Ich fühle mich in beiden Kirchen wohl. An den Methodisten fasziniert mich ihr ausgeprägtes soziales Engagement und ihr Gemeinschaftssinn, der weit über die Grenzen der Kirchengemeinde hinausgeht. Unsere lutherischen Kirchen sind meistens zu groß, um den persönlichen Austausch so zu pflegen, wie es mir hier möglich ist.

Info: Das Tauschmodell

Regina Waack ist in der Nordkirche die erste Pastorin, die an eine evangelisch-methodistische Gemeinde abgeordnet wurde.  Früher wurde die Gemeinde in Flensburg von dem Pastor aus Kiel mitversorgt, der zwei methodistische Gemeinden betreute und  sonntags zwei Gottesdienste gestalten musste. Die Gemeindemitglieder in Flensburg fühlten sich nicht gut betreut, weil der Pastor beim anschließend üblichen Kirchencafé mit Sprechzeit immer fehlte. Einen Pastor in Vollzeit kann sie sich nicht leisten. Die Gemeinde schrumpfte.

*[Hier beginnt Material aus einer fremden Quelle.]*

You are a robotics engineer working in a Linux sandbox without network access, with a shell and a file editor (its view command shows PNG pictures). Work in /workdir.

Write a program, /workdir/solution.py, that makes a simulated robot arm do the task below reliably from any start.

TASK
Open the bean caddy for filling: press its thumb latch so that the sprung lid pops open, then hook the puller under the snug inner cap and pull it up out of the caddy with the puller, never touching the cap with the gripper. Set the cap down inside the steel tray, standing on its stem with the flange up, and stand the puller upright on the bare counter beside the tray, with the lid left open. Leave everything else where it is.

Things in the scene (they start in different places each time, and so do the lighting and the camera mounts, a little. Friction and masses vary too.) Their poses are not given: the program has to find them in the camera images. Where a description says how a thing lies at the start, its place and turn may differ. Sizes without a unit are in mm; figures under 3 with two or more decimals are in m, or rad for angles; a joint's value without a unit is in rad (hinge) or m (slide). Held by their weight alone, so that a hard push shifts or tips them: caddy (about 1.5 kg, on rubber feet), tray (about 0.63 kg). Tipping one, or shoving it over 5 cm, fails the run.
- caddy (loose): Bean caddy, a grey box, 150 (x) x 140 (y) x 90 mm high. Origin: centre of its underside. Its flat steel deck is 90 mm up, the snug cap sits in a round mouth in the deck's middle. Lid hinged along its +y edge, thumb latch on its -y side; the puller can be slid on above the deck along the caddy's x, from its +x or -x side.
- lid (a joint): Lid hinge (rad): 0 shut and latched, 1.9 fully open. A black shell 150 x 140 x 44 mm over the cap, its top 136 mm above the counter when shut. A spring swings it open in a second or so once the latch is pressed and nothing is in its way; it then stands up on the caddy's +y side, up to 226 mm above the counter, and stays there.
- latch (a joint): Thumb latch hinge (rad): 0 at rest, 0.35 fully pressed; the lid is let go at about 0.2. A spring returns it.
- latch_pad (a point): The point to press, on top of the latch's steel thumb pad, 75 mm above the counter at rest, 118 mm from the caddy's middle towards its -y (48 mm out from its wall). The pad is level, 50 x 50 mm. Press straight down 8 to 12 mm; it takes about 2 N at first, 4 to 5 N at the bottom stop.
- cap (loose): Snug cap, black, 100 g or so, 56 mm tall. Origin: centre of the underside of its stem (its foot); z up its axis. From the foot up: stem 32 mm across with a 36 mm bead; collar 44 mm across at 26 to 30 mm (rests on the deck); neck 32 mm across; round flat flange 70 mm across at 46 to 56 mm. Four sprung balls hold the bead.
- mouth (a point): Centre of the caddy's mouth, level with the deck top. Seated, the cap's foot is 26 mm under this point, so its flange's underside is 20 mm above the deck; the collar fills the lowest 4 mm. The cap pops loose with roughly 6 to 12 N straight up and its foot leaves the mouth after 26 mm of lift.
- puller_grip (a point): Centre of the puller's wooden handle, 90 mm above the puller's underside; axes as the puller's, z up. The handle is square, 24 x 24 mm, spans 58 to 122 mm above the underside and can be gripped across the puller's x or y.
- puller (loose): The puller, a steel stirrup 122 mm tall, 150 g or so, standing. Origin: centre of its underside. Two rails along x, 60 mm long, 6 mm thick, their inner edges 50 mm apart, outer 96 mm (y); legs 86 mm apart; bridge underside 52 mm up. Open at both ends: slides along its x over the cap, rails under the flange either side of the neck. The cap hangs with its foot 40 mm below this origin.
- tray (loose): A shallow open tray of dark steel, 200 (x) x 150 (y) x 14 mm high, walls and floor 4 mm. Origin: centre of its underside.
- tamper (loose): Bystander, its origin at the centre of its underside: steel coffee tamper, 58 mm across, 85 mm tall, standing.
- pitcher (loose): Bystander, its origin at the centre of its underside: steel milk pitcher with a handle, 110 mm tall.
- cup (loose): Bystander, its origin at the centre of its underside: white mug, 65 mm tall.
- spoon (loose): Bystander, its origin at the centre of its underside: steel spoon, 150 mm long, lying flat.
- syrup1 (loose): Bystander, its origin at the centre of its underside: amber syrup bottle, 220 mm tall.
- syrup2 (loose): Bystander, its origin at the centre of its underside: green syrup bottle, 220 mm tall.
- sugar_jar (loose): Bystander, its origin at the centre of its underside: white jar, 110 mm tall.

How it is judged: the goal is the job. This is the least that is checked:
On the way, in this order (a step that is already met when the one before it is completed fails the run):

So entstand die Idee, dass ein Pastor in Flensburg  jeweils eine methodistische und eine lutherische halbe Pfarrstelle betreut. Sonntags kann er  Gottesdienst mit der methodistischen Gemeinde feiern und wochentags Tätigkeiten in der lutherischen Kirche wahrnehmen. Waack kümmert sich neben der Gemeindearbeit noch um die lutherischen Prädikanten im Kirchenkreis.